We observed significant main effects of modified FP on peak ankle moment (p<0.001) and power generation (p<0.001) in both older and young adults (Fig 2). Pairwise comparisons revealed that these effects were almost exclusively significant for decreases when walking with smaller than preferred FP. Older adults, however, also demonstrated decreased ankle power generation when targeting 20% larger than preferred FP. We also observed significant main effects of modified FP on ankle angular impulse in both young and older adults (p<0.001). Here, pairwise comparisons revealed that these effects were significant primarily for increases when walking with larger than preferred FP (Table 1). Both groups tended to rely less on positive hip power generation during push-off (i.e., H3 peak) across the range of FP targets, from -20% to +20% (main effects, old: p = 0.078, young: p<0.001).

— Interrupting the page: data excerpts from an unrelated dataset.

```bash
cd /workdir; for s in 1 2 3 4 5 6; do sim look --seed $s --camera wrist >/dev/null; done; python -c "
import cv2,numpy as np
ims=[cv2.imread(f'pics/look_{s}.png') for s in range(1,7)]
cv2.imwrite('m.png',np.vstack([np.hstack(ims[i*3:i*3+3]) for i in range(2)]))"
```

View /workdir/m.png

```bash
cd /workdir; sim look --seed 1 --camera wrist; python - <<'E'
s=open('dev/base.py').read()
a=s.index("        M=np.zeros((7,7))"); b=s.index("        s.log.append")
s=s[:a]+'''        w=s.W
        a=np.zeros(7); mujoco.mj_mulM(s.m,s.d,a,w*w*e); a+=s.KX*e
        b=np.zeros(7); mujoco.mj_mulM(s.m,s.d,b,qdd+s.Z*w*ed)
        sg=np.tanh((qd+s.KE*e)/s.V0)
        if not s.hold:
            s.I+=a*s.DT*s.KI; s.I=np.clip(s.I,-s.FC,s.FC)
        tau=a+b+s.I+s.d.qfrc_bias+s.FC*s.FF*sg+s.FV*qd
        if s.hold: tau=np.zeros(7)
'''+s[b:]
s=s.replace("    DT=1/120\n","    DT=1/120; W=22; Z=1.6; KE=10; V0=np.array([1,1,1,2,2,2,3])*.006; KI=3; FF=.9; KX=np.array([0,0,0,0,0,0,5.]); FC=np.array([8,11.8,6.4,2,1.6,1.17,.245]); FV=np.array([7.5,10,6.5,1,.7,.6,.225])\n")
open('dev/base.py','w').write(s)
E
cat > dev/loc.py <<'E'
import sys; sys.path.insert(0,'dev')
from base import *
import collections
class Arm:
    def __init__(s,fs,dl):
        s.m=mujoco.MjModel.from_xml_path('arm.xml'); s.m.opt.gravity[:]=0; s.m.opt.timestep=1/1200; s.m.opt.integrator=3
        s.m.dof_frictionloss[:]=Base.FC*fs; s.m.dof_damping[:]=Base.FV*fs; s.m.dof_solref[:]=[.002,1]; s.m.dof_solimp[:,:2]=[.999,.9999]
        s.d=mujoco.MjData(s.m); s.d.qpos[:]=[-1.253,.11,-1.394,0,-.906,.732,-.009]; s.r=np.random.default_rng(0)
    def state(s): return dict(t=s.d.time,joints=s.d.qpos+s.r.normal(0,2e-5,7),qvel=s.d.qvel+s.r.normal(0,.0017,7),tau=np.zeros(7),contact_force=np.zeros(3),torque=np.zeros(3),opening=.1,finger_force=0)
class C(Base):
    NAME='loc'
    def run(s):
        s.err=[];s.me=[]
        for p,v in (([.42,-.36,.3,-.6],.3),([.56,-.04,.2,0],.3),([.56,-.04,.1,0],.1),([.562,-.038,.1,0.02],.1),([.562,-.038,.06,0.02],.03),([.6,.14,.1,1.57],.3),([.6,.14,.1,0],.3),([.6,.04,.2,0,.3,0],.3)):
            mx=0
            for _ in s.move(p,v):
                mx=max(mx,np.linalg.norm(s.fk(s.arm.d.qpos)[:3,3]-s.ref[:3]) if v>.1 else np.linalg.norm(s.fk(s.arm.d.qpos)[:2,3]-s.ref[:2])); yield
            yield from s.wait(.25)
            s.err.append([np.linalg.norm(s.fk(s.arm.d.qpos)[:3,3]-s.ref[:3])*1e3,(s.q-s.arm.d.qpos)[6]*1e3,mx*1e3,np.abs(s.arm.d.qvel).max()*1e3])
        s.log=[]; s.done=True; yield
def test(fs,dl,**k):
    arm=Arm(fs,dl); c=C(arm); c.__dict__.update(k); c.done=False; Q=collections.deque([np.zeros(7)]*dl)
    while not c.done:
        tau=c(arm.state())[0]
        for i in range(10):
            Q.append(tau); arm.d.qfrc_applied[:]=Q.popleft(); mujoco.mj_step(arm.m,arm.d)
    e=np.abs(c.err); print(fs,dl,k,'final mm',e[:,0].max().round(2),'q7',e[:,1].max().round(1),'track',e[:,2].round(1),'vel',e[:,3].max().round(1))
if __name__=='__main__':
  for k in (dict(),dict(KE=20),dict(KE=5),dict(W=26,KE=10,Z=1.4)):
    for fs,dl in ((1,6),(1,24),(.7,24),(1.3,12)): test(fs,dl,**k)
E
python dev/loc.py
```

These effects were most prevalent for increases in FP, with older (young) adults decreasing hip flexor power by 11% (21%) when targeting 20% larger than preferred FP.

Subjects also altered their hip and ankle joint kinematics when modulating FP. Specifically, we found for both age groups significant main effects of FP target condition on trailing limb extension, peak ankle and hip extension, and stride length (p≤0.001) (Fig 3 and Table 1). Pairwise comparisons in older (young) adults showed that changes in trailing limb extension mirrored those in FP, decreasing by 11.6% (12.6%) when targeting 20% smaller than preferred FP, and increasing by 7.2% (12.1%) when targeting 20% larger than preferred FP in older (young) subjects. However, the pairwise response for other outcome measures differed between groups. Compared to preferred walking, young adults decreased peak ankle and hip extension and walked with shorter strides when targeting smaller FP and increased each when targeting larger FP (p<0.001). In contrast, we found significant pairwise comparisons in older adults for decreases in ankle plantarflexion, peak hip extension, and shorter stride length when targeting smaller than preferred FP (p<0.033); only ankle plantarflexion increased significantly when older adults targeted larger than preferred FP (p<0.047).

Fig 3

Group average hip and ankle joint angles by condition across time for all young (left) and all older adult subjects (right). Positive values represent flexion. Dashed grey lines represent young preferred walking as reference. An X on each curve provides a reference for the timing of peak FP. Asterisks (*) represent a significant main effect (p<0.05) of FP biofeedback on peak joint extension.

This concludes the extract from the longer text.